Хутор дряхлел – дряхлел вместе с Бахом, так же медленно и равнодушно. Как старый товарищ. Как брат. Как отражение в зеркале. Баху было приятно это неназойливое товарищество. Их с хутором жизнь постепенно угасала – но тем ярче и мощнее разгоралась жизнь детей. Тем правильнее представлялся с каждым днем их отъезд…
* * *
Однажды ночью Бах проснулся от ощущения невероятной легкости. Первая мысль была – умер. Но нет: чувствовал руки и ноги, мог пошевелить пальцами и дернуть кончиком носа. Однако члены были странно, немыслимо легки – будто наполнены воздухом. Тем же воздухом были наполнены и внутренности Баха, и горло, и голова; и даже волосы, казалось, слегка приподымались над подушкой, не имея собственного веса. Что-то ушло из его тела – ощутимое, большое – испарилось по́том со лба, вышло с дыханием.
Кинулся к лампе, запалил свечу. Осмотрел свое тело: от скрюченных пальцев ног со слоящимися пластинами ногтей – до корявых пальцев рук в морщинистой коже. Тело было – прежнее, а ощущалось – иначе.
Вот здесь, в шее, всю жизнь что-то тянуло и сжимало, придавливая к земле, сутуля спину и вминая голову в плечи. А сейчас – нет.
Во внутренностях всегда что-то сидело, очень глубоко, сцепляя в единый комок и кишки, и желудок, и печень с селезенкой. А сейчас – нет.
Все мускулы, жилы и сочленения, бывало, словно обметывало инеем, продирало ознобом. А сейчас – нет.
Не было мельничного жернова на шее.
Не было ледяной иглы в кишках.
Не было инея в мышцах.
Страх ушел из Баха.
Он осознал это именно сейчас, глубокой ночью, разглядывая свое тело в неверном свете свечи. Осознал ясно, что не боится больше ни жестокосердных односельчан, ни суровых киргизов. Ни голода, ни войны, ни бродяг-лиходеев. Ни потери любимой женщины, ни бессмысленности своего труда. Ни даже ухода детей. Все это уже было в его жизни. Случилось – и ушло, стало песком, утекло в Волгу.
И страха – не стало.
Впервые за полвека жизни.
Бах задул свечу и какое-то время посидел в темноте. Легкость в теле была так ошеломляюще непривычна и неудобна, что он предпочел бы вернуть хоть малую толику исчезнувшего страха – чтобы как-то скрепить органы и мышцы, вновь слепить их воедино, придать организму хоть какой-то вес…

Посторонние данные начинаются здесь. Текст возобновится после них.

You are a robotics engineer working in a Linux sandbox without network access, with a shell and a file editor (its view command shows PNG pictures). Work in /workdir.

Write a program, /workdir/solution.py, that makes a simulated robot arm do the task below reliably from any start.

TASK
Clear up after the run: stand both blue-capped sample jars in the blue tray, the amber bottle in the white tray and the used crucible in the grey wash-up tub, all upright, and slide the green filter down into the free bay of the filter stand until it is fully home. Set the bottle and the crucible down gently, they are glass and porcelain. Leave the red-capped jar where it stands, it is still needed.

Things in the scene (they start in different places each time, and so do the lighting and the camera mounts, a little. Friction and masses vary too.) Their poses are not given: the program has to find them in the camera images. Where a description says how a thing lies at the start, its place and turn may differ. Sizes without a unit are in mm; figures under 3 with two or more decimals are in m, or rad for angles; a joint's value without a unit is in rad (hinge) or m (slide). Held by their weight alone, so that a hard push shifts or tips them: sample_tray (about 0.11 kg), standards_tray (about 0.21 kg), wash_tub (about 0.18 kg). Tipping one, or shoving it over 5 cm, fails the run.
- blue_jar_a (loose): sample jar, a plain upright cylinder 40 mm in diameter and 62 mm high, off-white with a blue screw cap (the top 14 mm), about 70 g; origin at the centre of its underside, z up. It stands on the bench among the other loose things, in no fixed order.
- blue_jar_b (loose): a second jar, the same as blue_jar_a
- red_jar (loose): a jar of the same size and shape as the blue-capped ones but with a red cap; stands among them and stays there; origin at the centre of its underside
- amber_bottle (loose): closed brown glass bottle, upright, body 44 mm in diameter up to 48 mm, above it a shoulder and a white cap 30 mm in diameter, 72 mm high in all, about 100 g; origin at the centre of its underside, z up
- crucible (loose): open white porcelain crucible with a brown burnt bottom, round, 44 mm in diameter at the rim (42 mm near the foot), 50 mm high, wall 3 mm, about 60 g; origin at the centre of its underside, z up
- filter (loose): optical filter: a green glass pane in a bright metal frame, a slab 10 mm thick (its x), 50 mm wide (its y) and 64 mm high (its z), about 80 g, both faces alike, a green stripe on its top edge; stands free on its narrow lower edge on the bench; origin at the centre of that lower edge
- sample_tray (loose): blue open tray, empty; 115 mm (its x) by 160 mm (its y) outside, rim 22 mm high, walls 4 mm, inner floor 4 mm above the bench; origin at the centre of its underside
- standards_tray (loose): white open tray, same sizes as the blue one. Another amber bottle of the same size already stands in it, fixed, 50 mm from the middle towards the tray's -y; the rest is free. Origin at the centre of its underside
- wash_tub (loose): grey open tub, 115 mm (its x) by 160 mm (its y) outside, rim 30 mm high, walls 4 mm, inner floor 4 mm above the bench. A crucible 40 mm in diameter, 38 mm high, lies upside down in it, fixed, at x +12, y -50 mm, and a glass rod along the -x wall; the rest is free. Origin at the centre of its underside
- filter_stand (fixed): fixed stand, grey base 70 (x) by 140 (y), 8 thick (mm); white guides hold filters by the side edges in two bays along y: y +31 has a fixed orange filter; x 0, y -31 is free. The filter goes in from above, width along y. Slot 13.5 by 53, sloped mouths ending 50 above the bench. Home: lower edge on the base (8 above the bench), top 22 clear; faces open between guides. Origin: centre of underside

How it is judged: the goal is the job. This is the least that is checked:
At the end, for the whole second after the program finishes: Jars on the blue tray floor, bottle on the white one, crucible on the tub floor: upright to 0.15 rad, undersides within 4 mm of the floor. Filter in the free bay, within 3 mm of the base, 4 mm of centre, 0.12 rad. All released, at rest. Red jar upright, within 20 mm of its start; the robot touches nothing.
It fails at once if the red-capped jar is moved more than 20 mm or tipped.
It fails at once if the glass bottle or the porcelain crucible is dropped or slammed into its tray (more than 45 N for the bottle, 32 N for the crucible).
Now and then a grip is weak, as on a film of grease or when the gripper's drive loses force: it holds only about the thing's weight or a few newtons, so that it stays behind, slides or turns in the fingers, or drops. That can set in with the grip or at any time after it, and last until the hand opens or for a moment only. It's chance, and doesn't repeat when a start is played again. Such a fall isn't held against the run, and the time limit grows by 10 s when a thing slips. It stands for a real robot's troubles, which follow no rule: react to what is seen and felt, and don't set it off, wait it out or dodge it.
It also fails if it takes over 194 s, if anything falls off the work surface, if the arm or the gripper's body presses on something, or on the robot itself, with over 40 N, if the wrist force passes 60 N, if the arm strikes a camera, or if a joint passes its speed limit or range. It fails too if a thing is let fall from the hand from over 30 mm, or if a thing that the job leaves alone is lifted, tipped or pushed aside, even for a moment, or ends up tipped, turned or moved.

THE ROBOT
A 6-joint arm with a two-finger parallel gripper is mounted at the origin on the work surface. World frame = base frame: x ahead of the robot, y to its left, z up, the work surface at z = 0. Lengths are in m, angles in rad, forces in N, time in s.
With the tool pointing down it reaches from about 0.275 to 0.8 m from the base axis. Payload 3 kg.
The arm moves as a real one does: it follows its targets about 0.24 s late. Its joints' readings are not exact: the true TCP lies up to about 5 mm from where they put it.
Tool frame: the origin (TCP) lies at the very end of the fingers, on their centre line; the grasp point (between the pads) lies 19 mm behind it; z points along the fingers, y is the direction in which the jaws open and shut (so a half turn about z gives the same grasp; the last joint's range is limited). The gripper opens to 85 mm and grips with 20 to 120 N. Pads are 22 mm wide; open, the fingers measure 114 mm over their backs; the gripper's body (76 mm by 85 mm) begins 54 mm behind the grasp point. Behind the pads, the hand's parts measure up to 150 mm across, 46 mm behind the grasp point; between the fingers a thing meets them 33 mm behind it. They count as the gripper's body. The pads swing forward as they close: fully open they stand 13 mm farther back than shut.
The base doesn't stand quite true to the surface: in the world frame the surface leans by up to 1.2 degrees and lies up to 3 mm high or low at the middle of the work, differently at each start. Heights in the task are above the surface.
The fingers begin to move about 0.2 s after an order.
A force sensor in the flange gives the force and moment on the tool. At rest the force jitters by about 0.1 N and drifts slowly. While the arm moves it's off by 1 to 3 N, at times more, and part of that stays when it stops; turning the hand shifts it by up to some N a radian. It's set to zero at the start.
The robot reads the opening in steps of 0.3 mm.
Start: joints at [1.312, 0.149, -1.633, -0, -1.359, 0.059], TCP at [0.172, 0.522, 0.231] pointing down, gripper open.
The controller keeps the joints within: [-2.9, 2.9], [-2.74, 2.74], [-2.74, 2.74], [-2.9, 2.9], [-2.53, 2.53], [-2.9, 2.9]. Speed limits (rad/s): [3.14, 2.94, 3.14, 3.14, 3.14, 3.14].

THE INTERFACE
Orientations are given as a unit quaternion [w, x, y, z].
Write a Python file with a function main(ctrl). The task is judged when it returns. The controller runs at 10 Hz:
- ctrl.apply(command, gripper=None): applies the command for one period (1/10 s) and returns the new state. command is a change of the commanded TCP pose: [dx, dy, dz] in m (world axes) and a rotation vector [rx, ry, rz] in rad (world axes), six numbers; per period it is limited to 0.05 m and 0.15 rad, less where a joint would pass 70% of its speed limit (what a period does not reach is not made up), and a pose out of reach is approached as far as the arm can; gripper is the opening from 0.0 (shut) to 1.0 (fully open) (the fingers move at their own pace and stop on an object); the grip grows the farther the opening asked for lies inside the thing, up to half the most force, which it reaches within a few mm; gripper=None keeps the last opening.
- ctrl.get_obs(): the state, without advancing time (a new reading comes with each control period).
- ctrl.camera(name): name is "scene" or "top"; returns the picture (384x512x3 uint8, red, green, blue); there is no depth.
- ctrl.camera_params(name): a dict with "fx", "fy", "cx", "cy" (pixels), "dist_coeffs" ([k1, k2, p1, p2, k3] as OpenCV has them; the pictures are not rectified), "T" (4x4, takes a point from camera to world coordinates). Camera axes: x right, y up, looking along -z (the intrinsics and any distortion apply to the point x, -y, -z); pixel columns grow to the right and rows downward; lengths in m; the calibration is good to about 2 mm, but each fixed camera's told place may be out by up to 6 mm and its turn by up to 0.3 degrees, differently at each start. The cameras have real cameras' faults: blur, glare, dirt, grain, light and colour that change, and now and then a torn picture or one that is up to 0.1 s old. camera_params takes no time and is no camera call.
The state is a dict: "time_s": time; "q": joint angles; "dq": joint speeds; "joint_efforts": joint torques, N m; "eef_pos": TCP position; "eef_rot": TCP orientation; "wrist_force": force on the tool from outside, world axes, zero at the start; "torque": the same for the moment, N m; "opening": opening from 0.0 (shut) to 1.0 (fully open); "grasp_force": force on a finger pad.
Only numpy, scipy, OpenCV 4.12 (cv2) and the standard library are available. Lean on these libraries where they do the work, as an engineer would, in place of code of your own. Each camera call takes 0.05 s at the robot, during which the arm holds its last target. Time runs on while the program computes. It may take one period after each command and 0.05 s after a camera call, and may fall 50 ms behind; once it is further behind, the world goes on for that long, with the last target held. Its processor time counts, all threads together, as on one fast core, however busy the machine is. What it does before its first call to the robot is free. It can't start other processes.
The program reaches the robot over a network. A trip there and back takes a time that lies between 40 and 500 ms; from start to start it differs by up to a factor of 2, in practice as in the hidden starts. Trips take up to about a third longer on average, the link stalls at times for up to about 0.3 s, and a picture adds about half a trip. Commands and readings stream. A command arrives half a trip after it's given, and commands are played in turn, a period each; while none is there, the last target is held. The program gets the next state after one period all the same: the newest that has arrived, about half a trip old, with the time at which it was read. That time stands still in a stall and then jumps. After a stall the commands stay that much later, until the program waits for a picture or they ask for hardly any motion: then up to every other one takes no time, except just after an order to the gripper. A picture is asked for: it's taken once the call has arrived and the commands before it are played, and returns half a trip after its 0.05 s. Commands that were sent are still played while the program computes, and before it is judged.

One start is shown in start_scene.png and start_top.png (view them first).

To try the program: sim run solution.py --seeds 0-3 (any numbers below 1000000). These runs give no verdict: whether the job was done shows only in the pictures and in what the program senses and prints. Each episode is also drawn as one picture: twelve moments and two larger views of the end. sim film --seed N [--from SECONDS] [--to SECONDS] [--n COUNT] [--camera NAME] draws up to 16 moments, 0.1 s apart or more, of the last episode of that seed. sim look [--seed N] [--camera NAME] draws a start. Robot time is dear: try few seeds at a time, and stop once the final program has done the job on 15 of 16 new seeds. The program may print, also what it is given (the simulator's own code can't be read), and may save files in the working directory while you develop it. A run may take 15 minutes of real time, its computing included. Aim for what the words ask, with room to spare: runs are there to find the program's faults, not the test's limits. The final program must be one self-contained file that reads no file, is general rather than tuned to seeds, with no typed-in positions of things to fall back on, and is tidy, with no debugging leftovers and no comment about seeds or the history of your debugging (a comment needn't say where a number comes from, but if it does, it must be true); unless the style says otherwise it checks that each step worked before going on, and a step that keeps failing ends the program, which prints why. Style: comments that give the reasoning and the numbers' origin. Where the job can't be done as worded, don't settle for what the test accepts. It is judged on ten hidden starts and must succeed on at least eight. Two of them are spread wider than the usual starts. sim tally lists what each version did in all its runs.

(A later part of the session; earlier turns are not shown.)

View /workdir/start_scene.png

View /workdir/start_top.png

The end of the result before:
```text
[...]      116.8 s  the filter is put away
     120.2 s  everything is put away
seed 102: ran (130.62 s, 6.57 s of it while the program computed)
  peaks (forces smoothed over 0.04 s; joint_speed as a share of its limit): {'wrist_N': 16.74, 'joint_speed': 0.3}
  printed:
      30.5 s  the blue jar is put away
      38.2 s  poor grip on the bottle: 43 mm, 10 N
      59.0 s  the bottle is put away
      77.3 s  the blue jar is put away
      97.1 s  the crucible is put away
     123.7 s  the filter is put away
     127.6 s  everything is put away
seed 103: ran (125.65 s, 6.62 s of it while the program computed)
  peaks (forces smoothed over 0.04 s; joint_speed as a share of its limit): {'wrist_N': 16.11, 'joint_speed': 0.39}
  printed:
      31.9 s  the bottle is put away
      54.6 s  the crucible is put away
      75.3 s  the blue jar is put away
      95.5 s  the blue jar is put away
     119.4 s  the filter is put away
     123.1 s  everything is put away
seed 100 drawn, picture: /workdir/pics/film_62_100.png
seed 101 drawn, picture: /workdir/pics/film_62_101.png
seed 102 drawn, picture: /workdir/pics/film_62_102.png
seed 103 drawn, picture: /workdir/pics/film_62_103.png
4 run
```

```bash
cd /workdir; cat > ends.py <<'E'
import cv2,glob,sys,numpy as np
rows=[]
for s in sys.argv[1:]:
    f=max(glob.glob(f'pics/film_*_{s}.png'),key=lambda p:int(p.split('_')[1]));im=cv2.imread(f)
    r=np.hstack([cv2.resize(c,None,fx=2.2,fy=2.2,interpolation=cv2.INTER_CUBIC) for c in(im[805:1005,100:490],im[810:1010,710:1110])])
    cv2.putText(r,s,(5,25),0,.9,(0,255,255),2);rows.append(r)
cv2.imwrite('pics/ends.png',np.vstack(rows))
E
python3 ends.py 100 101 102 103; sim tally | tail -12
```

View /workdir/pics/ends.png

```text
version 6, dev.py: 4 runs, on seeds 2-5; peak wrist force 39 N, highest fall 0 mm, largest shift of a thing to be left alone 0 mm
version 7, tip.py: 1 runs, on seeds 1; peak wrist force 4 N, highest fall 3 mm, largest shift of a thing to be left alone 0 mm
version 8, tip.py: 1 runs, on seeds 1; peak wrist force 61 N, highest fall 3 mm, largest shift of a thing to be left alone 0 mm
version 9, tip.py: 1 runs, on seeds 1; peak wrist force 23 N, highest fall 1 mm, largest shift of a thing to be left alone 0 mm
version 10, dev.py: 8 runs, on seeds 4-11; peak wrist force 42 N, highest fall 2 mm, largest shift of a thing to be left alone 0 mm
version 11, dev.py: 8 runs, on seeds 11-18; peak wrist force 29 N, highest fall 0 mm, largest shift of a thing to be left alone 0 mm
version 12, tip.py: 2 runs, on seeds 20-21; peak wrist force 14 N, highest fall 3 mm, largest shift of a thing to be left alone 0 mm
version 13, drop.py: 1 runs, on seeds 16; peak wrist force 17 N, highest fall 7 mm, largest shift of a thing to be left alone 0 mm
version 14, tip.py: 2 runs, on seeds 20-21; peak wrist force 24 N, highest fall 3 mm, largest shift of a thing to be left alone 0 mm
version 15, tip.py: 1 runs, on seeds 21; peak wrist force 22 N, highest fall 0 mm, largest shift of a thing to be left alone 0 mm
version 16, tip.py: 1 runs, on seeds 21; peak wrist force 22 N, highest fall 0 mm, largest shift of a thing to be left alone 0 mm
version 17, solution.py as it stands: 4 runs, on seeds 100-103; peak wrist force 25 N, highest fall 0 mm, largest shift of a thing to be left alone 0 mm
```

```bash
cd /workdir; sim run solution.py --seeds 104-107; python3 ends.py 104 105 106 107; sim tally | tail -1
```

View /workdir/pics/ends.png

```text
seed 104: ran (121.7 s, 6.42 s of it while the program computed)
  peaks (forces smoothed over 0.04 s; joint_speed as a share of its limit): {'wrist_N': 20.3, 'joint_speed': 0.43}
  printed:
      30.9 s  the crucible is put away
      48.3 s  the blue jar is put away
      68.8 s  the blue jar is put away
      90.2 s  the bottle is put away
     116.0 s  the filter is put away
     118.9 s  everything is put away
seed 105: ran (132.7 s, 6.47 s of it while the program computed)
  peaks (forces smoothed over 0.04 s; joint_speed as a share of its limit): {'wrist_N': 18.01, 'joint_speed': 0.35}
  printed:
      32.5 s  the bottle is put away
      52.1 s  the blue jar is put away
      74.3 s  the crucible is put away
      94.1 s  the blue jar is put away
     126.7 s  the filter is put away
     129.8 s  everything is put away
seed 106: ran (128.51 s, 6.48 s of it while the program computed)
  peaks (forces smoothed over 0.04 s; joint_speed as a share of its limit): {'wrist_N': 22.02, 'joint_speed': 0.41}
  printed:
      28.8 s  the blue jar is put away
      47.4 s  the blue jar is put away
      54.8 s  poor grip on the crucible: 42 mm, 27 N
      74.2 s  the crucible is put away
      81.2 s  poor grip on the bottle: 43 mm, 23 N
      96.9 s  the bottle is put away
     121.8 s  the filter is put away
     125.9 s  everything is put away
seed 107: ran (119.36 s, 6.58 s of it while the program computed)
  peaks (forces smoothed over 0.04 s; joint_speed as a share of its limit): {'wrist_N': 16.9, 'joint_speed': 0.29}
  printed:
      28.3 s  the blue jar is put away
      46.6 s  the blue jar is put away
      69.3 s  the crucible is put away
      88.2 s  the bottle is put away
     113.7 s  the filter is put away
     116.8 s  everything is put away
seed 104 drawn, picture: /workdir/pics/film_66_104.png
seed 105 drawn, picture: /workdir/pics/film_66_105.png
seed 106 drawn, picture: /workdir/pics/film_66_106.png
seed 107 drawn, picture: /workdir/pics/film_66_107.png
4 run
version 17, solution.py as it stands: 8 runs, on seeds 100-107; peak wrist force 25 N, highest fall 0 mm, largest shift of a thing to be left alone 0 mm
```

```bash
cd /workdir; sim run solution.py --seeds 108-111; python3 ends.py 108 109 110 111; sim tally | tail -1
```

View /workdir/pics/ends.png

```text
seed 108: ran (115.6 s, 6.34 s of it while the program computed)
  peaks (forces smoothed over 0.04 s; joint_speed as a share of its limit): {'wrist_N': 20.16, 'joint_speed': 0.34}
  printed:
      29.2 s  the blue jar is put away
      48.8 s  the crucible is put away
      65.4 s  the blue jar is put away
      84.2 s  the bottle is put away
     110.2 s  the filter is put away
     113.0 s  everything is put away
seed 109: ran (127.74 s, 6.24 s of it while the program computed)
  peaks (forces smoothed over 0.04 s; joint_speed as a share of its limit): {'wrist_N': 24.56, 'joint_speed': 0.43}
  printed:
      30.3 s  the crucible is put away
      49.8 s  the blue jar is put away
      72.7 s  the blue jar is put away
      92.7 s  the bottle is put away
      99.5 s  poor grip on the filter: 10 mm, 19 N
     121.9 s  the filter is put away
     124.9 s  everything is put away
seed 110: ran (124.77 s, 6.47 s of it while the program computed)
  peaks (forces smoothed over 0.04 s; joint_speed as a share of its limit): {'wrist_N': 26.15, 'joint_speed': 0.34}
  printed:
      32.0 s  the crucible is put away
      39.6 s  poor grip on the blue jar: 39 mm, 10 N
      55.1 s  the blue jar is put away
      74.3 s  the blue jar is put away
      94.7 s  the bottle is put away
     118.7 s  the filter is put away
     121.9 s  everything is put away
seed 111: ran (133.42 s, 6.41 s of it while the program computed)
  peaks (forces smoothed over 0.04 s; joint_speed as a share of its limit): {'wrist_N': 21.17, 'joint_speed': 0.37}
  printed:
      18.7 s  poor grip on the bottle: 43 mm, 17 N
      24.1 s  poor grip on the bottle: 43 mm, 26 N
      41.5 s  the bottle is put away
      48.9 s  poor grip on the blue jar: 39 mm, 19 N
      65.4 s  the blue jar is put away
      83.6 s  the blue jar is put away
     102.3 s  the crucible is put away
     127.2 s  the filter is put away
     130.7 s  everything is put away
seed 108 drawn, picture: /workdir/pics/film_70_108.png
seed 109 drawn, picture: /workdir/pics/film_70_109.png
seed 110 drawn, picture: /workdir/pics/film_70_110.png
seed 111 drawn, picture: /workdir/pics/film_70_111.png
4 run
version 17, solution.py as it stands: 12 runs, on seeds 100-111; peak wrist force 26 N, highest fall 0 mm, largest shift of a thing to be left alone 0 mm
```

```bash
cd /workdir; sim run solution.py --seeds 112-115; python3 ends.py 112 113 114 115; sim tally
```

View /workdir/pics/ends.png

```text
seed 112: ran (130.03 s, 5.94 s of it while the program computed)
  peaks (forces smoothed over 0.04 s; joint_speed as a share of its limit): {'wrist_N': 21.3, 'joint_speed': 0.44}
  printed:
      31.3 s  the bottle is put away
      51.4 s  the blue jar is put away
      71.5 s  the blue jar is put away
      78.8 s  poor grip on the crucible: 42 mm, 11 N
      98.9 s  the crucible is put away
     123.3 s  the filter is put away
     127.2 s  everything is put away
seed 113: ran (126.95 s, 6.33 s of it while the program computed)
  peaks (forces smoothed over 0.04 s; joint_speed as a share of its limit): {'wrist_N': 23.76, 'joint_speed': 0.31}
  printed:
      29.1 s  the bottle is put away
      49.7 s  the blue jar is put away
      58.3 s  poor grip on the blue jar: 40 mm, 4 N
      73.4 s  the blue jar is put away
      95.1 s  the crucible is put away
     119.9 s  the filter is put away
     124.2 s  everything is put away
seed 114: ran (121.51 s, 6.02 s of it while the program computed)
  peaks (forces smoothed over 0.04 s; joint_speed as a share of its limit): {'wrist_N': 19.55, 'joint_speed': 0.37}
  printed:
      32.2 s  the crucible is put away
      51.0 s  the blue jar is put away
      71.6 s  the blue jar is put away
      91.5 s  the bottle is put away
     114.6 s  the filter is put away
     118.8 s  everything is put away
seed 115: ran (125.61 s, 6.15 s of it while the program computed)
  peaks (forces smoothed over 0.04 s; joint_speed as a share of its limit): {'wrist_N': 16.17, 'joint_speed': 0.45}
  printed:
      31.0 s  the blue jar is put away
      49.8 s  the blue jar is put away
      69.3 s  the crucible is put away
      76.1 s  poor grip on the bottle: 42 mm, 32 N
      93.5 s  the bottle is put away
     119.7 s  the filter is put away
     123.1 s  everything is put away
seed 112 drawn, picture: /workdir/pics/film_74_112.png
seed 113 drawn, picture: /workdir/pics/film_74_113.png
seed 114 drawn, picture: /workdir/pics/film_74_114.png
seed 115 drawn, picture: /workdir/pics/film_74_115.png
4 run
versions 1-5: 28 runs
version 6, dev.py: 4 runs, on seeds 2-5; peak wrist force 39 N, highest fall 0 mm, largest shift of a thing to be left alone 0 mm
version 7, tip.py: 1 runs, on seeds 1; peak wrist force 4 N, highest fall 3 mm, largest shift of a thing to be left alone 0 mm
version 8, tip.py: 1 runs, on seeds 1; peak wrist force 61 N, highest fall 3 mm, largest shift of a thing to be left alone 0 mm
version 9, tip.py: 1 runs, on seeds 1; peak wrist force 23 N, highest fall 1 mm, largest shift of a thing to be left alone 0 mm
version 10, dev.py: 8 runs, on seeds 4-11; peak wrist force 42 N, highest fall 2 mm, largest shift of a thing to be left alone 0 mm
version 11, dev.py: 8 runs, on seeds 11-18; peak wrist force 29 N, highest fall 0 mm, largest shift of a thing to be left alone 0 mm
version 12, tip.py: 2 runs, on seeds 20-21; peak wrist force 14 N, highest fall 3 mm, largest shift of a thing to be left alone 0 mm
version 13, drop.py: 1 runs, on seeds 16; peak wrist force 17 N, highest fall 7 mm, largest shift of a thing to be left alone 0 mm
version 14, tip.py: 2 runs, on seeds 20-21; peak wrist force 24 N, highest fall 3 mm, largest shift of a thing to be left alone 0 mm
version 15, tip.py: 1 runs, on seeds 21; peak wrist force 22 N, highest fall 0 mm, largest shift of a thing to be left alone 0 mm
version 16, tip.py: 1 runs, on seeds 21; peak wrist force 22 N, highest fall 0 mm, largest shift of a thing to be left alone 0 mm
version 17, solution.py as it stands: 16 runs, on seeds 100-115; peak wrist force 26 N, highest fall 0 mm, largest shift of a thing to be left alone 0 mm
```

Он вышел в ночь, открыл настежь все ставни. Посидел на крыльце, наблюдая прятавшуюся за тучами мутную луну. Потом оделся потеплее, затворил дверь и отправился бродить по окрестностям.
Ноги, непривычные к легкости тела, несли Баха быстро, то и дело норовя перейти на бег, – но он умерял их скорость, желая слушать лес. Дождя не было, и звуки ночи раздавались отчетливо: скрипели отсырелые пни, хлюпали под башмаками лужи и тяжелые от влаги листья, изредка в эти лужи падали с громким бульканьем повисшие на ветвях капли. Чей-то заунывный голос – птичий? звериный? – несся издалека. Разглядеть тропу в темноте было невозможно, но то ли тело само находило верную дорогу, то ли лес расступался – ни единого раза Бах не упал, не споткнулся и даже не оцарапался.
Поняв, что ноги вывели его к обрыву, спустился к реке. Посидел немного у лодки, оглаживая скользкие от влаги бока, и сдернул в воду – поплыл в Гнаденталь.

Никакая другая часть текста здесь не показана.